Control measurements

Our SPOFA depends on a linear relationship between ΔFs and Δ[Ca2+]. To confirm the linearity of our measurements, we varied extracellular Ca2+ and measured the resulting change in fluorescence. After doubling extracellular Ca2+ concentration (from 1.8 to 3.6 mm, enhancing Ca2+ influx per open channel), the Ca2+ signal detected within active zone regions of the nerve terminal increased by 102 ± 2% (n = 4 terminals). In contrast, the CVs value obtained with high extracellular Ca2+ was not significantly different from that obtained with normal extracellular Ca2+ (p > 0.05, one-way ANOVA with Tukey's post hoc test) (Fig. 6A). This doubling in Ca2+ signal, coupled with an unchanged CVs, supports the conclusion that the reduced CVs obtained after DAP exposure was indeed caused by an increase in p and not by a potential saturation of measured fluorescence. Based on this analysis, we can also conclude that the concentration of extracellular Ca2+ (and thus the magnitude of Ca2+ influx through open channels) does not alter our quantitative analysis of variability in presynaptic fluorescence signals. Therefore, this experiment serves as a control for the validity of our fluctuation analysis.

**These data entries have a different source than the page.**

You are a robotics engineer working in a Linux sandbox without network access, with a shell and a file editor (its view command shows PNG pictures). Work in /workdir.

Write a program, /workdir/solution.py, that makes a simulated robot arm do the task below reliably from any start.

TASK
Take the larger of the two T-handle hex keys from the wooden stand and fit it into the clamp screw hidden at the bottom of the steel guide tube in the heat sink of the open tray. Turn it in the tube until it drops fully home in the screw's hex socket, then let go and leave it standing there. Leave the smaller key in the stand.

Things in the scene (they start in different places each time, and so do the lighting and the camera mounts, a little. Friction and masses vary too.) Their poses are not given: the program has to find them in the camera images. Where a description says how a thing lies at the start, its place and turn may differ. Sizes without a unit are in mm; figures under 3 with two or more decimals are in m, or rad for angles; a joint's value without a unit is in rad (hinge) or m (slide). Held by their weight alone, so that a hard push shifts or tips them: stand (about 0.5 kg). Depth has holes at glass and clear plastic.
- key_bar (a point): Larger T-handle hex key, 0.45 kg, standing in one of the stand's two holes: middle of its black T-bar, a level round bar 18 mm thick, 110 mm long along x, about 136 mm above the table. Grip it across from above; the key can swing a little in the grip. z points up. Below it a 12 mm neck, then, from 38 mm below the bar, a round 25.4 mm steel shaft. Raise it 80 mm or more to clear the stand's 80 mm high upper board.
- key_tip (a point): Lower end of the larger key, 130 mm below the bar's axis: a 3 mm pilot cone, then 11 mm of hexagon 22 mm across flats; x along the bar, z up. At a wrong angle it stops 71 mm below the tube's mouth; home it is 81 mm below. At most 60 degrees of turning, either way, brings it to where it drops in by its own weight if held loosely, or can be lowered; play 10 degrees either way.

A lack of significant dye saturation during low-frequency stimulation might be expected given the ordered geometry of adult frog NMJ active zones (long, linear arrays of presynaptic Ca2+ channels distributed spatially at some distance from one another) (Fig. 1), combined with the prediction that there are few Ca2+ channel openings within each active zone during a single action potential (Wachman et al., 2004; this study). The absence of significant dye saturation under similar imaging conditions at this synapse was also reported by Shahrezaei et al. (2006). The linearity of fluorescence and Ca2+ signal in our experiments is fortuitous, and both fluorescence detection and calcium-sensitive dye interactions with calcium ions are expected to saturate outside our experimental conditions.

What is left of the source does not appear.